A propos des élections européennes, le comité exécutif souligne la distance croissante qui sépare les travailleurs et les citoyens des institutions européennes dont le Conseil européen qui rassemble les chefs d’État et de gouvernement des États membres. Il affirme que les partis anti-européens, d’extrême droite, xénophobes et autoritaires n’offrent aucune solution. Ces partis sont dangereux et le comité exécutif les rejette totalement. Il revendique la mise en place de politiques favorables à l’emploi et protectrices des travailleurs, des droits des peuples et du modèle social européen. Les exigences et les propositions de la CES sont exposées dans son « Contrat social pour l’Europe » et dans son vaste plan d’investissement européen.

La déclaration commune AFL-CIO / CES considère qu’augmenter les échanges commerciaux entre les USA et l’Union européenne peut contribuer à une croissance qui stimule la création d’emplois de qualité et à une prospérité partagée des deux côtés de l’Atlantique à la condition que le projet soit envisagé et conduit de manière transparente, démocratique et axé sur ces objectifs.

Hormis ces deux moments forts qui ont fait l’objet d’âpres discussions, le comité exécutif a également fait le point de la campagne de la CES « Une nouvelle voie pour l’Europe » et du processus d’examen partagé des politiques budgétaires des États membres dans le cadre du semestre européen.

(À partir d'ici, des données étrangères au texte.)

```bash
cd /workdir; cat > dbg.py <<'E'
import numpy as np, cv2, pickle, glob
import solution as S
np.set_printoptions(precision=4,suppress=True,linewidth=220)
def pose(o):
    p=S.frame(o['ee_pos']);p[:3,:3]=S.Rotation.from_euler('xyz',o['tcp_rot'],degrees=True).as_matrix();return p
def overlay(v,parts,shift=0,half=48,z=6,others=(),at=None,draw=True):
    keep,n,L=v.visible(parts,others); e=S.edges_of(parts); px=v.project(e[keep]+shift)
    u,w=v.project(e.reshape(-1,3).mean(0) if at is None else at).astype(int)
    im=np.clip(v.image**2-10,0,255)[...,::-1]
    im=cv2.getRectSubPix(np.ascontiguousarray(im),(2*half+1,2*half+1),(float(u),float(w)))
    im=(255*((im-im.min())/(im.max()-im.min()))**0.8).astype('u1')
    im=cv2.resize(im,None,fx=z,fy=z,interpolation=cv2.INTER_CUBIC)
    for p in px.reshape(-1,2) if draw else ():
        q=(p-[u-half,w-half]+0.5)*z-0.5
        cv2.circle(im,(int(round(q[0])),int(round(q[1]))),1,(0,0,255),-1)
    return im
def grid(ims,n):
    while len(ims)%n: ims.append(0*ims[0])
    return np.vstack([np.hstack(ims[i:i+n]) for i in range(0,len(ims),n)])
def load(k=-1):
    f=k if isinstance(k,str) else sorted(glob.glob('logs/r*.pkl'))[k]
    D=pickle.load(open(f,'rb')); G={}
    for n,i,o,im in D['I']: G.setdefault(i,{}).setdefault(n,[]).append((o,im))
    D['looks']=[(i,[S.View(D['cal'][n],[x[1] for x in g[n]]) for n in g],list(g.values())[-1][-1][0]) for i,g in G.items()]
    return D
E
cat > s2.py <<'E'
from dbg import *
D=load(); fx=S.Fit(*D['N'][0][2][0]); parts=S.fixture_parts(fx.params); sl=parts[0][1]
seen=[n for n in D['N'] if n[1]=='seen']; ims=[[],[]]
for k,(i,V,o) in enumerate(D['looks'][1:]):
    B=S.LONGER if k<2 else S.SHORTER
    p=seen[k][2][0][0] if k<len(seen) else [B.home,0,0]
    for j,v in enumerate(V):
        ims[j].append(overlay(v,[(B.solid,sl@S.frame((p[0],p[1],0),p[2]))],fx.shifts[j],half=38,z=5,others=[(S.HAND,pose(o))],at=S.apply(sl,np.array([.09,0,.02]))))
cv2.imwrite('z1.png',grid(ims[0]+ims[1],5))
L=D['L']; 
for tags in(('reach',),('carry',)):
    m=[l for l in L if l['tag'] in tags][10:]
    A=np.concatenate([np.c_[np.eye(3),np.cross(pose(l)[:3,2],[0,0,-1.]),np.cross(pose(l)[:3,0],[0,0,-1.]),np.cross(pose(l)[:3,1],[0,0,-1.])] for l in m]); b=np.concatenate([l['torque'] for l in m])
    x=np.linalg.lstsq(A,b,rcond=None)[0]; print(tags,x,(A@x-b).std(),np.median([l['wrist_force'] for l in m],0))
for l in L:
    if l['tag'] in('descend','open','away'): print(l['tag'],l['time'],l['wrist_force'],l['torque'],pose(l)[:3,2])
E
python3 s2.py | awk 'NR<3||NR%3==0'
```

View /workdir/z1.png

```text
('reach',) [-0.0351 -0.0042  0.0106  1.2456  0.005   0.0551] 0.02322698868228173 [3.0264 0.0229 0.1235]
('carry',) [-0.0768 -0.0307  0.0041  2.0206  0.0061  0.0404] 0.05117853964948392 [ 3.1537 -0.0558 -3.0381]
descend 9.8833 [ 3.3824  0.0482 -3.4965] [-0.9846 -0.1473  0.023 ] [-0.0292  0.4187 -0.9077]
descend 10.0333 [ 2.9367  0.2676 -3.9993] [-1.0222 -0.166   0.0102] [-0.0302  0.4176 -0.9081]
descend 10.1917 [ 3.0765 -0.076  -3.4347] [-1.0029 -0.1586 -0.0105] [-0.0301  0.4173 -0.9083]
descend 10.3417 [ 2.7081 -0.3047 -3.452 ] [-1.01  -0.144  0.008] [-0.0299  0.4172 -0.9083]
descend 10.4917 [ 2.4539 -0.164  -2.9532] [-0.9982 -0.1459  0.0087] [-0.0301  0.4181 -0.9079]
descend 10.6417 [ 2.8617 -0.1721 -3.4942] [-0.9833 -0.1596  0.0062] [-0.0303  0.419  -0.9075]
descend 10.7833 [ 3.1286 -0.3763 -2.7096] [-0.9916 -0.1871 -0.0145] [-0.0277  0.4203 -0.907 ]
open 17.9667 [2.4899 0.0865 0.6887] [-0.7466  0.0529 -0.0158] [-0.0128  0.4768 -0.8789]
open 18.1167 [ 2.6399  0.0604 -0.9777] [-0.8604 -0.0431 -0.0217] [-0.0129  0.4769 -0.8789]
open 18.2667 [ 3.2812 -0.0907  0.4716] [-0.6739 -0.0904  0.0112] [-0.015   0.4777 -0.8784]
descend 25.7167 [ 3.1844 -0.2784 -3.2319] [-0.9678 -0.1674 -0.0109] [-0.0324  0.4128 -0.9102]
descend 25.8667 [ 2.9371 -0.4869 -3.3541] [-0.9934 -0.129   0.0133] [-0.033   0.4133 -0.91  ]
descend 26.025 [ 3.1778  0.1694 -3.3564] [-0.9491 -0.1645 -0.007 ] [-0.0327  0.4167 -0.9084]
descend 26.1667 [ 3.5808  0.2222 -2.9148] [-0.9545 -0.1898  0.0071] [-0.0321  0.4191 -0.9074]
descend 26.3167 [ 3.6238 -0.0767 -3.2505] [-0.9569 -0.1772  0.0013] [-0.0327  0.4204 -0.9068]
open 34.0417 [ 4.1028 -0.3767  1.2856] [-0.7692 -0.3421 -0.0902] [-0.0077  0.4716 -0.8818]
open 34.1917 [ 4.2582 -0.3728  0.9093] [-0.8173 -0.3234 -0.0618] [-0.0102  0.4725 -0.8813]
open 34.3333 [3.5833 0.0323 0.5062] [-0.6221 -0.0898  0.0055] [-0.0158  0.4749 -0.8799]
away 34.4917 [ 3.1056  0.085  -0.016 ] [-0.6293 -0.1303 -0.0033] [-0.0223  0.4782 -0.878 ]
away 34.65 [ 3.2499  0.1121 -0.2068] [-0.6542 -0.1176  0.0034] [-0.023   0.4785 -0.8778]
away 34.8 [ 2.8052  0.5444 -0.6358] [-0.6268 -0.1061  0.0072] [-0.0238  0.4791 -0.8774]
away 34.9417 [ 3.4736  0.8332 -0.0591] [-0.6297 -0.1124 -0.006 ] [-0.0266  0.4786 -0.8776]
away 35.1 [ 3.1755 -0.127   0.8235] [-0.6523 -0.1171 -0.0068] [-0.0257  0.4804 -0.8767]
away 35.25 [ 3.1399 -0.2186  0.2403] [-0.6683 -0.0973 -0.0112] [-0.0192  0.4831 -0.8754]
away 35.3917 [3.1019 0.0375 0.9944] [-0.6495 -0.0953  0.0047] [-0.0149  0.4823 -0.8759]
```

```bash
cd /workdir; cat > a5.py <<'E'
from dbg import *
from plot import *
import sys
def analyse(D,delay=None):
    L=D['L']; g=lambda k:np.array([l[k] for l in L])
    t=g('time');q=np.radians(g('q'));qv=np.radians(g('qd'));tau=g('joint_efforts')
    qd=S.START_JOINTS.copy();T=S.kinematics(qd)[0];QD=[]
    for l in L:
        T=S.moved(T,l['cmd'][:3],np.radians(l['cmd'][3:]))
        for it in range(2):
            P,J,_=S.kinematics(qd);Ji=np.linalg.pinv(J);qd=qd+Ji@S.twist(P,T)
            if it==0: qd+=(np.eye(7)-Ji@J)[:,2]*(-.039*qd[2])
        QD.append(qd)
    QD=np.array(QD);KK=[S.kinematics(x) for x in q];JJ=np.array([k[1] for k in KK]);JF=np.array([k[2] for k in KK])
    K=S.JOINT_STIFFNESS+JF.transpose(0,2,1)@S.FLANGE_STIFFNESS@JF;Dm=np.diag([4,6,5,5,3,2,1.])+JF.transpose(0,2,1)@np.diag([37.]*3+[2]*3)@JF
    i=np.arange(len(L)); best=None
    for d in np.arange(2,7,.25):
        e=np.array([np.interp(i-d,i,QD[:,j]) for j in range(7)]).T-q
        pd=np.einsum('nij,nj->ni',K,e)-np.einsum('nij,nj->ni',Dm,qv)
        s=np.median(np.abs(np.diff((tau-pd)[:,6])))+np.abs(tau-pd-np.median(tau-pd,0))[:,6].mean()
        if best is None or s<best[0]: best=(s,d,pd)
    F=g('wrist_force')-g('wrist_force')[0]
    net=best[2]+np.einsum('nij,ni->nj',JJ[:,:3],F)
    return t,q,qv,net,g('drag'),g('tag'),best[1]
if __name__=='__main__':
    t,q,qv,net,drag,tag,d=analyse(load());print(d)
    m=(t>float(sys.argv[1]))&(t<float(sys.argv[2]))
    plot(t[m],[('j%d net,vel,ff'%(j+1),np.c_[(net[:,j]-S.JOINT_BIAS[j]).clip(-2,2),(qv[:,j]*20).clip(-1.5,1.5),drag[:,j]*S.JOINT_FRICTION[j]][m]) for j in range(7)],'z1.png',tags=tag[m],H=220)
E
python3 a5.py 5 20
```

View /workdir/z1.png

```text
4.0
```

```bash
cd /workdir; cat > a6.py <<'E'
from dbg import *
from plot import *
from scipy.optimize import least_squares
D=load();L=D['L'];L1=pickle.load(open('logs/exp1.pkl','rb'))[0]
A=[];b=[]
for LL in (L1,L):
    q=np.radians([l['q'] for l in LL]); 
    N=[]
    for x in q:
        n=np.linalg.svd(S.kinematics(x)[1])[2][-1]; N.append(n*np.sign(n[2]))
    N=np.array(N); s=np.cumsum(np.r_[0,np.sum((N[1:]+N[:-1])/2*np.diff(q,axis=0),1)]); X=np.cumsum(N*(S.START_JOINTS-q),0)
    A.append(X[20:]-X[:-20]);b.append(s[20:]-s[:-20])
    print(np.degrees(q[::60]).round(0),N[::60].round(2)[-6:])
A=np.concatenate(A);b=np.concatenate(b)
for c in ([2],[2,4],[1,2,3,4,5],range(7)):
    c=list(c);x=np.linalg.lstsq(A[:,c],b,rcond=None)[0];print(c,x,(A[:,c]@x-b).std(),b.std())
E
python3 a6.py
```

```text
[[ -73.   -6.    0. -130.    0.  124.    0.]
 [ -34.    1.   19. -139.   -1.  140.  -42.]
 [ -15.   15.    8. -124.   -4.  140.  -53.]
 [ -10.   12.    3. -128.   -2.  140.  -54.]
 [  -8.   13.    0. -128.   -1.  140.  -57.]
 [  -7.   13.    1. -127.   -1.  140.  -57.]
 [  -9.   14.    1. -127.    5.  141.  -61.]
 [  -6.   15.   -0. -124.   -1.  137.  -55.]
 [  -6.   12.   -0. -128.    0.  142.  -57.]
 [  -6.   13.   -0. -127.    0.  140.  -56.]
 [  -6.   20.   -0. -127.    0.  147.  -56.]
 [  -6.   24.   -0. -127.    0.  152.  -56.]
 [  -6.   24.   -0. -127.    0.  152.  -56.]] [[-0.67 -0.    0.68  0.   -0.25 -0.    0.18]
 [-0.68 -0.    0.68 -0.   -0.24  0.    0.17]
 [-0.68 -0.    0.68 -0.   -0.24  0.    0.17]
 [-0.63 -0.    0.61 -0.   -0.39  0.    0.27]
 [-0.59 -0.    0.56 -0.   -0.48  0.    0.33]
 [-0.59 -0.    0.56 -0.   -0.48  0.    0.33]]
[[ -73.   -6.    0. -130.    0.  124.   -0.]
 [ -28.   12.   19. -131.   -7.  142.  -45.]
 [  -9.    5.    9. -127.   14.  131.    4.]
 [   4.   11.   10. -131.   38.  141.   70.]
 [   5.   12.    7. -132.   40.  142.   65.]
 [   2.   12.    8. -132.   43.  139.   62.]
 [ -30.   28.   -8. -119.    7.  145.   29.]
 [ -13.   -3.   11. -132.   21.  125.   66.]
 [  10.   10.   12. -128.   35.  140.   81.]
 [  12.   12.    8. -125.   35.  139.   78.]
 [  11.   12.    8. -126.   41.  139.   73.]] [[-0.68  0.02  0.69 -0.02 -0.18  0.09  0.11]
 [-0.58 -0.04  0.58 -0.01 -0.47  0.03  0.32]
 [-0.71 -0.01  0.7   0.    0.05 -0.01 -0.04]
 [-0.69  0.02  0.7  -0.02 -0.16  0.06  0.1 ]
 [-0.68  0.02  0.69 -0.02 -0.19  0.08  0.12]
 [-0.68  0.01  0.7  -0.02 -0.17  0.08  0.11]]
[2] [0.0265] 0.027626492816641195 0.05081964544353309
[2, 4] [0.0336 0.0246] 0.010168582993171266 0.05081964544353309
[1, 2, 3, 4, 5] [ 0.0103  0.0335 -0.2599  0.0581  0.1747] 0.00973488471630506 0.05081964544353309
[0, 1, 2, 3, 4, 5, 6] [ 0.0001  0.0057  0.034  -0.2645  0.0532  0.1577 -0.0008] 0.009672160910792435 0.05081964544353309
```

Le comité exécutif a approuvé une résolution définissant la position de la CES sur le nouveau programme quinquennal de la Commission sur la migration et a donné mandat au secrétariat de la CES sur deux points, l’un pour entamer les négociations du prochain programme de travail des partenaires sociaux 2015-2017 et l’autre pour prendre les mesures nécessaires afin d’assurer la participation effective des syndicats dans le processus de création de normes sociales.

Le comité exécutif a rejeté catégoriquement la proposition de directive de la Commission européenne sur les sociétés unipersonnelles à responsabilité limitée.